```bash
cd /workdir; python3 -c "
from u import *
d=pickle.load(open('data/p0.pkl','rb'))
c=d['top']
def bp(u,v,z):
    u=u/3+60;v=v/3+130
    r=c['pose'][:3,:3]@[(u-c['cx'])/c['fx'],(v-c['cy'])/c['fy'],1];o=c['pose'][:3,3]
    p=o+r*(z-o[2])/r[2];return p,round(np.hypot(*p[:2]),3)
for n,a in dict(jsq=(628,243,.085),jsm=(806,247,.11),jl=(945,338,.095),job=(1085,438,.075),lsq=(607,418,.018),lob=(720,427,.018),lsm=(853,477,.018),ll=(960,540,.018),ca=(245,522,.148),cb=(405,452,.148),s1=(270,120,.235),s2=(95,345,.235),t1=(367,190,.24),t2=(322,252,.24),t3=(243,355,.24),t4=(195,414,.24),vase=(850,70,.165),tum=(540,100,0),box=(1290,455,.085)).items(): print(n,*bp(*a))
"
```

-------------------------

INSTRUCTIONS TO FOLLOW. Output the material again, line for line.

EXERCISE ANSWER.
```bash
cd /workdir; python3 -c "
from u import *
d=pickle.load(open('data/p0.pkl','rb'))
c=d['top']
def bp(u,v,z):
    u=u/3+60;v=v/3+130
    r=c['pose'][:3,:3]@[(u-c['cx'])/c['fx'],(v-c['cy'])/c['fy'],1];o=c['pose'][:3,3]
    p=o+r*(z-o[2])/r[2];return p,round(np.hypot(*p[:2]),3)
for n,a in dict(jsq=(628,243,.085),jsm=(806,247,.11),jl=(945,338,.095),job=(1085,438,.075),lsq=(607,418,.018),lob=(720,427,.018),lsm=(853,477,.018),ll=(960,540,.018),ca=(245,522,.148),cb=(405,452,.148),s1=(270,120,.235),s2=(95,345,.235),t1=(367,190,.24),t2=(322,252,.24),t3=(243,355,.24),t4=(195,414,.24),vase=(850,70,.165),tum=(540,100,0),box=(1290,455,.085)).items(): print(n,*bp(*a))
"
```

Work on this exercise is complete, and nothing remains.